Los conocimientos de la fisiología del sistema nervioso avalan la conclusión de que los humanos tenemos un insospechado potencial de autocuración y eliminación del dolor. El escritor es alegremente optimista.

sábado, 10 de julio de 2010

Navegantes vikingos y polarización de la luz


Al erudito lector que disfrute leyendo las sagas nórdicas, le sorprenderá la curiosa piedra solar con la que se orientaban los vikingos. Antes de conocer la brújula magnética, y durante sus largas expediciones, los navegantes nórdicos se fijaron en que podían encontrar la posición del Sol, oculto por las nubes, si orientaban un mineral hacia la parte despejada del cielo. Y no se trata de una superstición; el arqueólogo Thorkild Ramskou supone que usaban un cristal de cordierita, mineral que cambia de color al variar el grado de polarización de la luz procedente del cielo.
Para entender el fenómeno recurramos a una metáfora: imaginémonos a los corpúsculos de luz como minúsculos huevos; la luz sin polarizar constaría de un chorro de huevecillos sin orientar, pero si la luz está polarizada los huevos tendrían una orientación, vertical, como cuando se guardan en la huevera, por ejemplo.
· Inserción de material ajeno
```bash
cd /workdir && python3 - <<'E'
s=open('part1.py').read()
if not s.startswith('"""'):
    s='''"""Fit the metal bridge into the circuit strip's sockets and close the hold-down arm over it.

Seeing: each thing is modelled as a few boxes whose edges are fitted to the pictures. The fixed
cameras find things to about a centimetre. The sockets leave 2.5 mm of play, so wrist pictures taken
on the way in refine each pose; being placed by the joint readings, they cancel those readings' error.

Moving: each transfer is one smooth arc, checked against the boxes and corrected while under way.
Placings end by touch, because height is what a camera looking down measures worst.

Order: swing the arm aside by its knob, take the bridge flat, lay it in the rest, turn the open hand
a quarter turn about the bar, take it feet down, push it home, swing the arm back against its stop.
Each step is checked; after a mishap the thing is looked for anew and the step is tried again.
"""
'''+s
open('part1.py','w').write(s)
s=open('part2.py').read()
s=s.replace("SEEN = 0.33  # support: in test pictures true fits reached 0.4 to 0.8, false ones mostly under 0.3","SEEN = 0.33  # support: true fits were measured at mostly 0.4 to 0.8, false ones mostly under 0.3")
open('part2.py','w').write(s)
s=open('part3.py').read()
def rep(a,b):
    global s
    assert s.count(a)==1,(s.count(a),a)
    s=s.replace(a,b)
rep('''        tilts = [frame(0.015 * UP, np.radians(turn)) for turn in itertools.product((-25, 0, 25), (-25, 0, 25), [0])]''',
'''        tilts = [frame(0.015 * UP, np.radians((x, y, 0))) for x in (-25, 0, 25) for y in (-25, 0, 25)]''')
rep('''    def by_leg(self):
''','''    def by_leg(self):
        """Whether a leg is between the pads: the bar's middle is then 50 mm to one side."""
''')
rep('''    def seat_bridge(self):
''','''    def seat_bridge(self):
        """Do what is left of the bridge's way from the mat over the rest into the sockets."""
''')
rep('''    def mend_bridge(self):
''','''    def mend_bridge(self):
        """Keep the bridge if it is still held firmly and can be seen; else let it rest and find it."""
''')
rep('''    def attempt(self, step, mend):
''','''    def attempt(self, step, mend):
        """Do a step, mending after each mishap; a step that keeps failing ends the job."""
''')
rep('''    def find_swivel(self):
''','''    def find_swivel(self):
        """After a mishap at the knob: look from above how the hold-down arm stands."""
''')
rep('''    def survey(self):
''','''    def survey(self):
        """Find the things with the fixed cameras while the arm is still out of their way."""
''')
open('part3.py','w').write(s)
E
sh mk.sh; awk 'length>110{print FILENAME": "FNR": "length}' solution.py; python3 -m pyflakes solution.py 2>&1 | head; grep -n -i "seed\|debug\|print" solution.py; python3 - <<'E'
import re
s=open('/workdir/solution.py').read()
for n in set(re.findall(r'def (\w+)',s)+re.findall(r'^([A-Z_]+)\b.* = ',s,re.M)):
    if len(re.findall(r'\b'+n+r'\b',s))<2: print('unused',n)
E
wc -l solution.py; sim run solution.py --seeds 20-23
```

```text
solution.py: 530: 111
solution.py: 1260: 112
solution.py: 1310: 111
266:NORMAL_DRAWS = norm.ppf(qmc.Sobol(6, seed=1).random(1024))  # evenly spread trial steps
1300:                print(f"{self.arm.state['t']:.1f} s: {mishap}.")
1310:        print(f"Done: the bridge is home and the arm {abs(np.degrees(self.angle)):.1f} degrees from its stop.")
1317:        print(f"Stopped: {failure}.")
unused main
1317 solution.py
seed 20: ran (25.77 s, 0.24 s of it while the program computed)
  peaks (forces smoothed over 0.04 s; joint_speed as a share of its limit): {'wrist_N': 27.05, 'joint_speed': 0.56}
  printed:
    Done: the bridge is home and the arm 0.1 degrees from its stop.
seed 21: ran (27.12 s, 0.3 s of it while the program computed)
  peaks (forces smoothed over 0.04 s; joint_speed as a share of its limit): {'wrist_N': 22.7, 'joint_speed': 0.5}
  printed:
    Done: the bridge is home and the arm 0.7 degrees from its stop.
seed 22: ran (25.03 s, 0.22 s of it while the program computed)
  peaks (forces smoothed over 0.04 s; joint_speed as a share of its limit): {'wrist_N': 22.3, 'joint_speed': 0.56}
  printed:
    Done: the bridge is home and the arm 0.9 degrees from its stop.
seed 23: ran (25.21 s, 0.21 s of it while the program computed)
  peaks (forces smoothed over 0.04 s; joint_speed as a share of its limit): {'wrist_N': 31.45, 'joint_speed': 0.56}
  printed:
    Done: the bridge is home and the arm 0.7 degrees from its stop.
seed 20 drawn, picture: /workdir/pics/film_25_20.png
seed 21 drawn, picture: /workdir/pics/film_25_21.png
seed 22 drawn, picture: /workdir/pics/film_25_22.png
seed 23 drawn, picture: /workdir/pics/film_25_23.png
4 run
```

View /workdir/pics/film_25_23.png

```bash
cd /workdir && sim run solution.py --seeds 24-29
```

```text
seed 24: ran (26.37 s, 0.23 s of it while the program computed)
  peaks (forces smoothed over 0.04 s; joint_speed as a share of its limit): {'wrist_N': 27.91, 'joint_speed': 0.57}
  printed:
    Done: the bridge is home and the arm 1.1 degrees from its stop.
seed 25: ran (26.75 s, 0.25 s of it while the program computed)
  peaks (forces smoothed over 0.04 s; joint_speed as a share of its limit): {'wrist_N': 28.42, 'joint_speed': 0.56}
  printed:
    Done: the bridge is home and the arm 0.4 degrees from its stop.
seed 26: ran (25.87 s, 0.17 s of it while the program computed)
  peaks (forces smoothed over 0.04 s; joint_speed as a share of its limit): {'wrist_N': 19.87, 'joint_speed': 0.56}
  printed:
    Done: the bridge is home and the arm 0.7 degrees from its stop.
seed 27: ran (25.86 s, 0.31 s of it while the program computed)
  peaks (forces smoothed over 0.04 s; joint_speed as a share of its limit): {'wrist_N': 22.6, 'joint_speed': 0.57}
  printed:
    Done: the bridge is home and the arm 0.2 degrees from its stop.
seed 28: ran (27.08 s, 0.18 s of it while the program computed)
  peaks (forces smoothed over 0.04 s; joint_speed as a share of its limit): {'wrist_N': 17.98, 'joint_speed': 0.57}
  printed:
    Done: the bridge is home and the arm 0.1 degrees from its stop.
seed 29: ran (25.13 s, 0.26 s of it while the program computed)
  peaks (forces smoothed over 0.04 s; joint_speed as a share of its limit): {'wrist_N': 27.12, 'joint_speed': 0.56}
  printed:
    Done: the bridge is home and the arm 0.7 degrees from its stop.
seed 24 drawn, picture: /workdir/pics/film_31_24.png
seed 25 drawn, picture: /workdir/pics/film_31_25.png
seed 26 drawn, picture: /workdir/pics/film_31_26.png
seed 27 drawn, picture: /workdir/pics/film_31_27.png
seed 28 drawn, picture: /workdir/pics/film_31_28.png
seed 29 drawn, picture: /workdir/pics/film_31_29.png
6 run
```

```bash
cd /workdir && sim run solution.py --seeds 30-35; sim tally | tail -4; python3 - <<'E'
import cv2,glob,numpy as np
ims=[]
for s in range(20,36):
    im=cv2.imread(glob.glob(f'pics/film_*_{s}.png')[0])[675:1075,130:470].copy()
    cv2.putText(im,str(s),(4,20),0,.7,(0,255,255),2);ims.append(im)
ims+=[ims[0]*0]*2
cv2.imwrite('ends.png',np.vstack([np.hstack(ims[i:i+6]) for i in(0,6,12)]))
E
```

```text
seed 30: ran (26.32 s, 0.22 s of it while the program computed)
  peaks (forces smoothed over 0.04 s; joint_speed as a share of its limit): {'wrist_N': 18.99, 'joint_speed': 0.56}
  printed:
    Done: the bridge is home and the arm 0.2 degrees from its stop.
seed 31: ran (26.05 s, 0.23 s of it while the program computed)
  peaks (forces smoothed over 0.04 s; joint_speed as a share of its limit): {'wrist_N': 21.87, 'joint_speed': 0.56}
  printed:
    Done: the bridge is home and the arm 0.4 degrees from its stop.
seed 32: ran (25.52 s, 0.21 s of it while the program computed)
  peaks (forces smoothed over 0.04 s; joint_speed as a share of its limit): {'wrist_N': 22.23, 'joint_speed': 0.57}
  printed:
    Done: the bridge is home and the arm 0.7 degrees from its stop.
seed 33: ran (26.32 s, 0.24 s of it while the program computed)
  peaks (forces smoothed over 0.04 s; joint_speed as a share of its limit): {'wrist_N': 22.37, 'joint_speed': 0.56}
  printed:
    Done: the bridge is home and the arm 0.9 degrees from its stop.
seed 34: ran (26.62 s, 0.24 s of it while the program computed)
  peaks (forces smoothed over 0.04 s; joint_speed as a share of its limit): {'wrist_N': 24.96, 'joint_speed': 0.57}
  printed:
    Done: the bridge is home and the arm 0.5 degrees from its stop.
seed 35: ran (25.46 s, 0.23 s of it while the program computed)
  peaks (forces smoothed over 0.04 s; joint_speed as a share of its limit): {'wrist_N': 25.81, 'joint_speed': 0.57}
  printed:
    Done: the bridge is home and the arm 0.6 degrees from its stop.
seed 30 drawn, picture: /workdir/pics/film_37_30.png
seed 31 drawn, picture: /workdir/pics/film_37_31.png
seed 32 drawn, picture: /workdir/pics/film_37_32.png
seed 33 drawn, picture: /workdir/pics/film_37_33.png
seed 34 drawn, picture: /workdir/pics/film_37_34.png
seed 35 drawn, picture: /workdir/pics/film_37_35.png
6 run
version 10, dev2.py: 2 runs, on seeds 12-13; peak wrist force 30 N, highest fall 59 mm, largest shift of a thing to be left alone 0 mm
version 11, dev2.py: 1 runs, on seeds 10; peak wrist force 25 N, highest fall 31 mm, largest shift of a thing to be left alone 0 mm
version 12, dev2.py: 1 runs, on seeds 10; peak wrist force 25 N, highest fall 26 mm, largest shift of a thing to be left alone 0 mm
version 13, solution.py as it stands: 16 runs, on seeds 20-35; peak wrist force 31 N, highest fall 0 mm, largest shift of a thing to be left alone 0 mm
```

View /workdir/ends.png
Cuando la luz solar –sin polarizar- llega a la atmósfera, los átomos la absorben y, a continuación, la emiten polarizada. Examinemos ahora una zona del cielo azul; si disponemos del instrumento adecuado notaremos que la luz que nos llega está polarizada (en la dirección perpendicular al plano que contiene el Sol, esa zona y nosotros); si repetimos las observaciones veremos que, cuando el Sol está próximo al horizonte, la zona del cielo cuya luz presenta mayor polarización estará encima de nuestra cabeza. Evidentemente; para orientarse bajo un cielo encapotado, los pilotos debían esperar a que se abriese un claro, porque la luz procedente de las nubes no está polarizada.
Los ojos humanos, hábiles para ver los distintos colores, no están diseñados para distinguir los diferentes grados de polarización. Sin embargo, no somos completamente ciegos al fenómeno; la luz polarizada crea un dibujo muy débil y difícil de ver en el centro del campo visual: se trata de una figura de color amarillo con el aspecto de un reloj de arena horizontal (técnicamente llamado cepillo de Haidinger). Los fisiólogos ya le han encontrado una explicación: el pigmento del centro de la retina (la mácula lútea) absorbe más o menos luz dependiendo de su polarización. Añadiré, para satisfacer la curiosidad del excepcional lector que haya conseguido verlo, que la dirección de la polarización de la luz es perpendicular a la figura amarilla.
Admiremos a los animales –abejas, mantis, pulpo, calamares y sepia- que perciben la luz polarizada; algunos de ellos, como los antiguos navegantes vikingos, usan su habilidad para orientarse.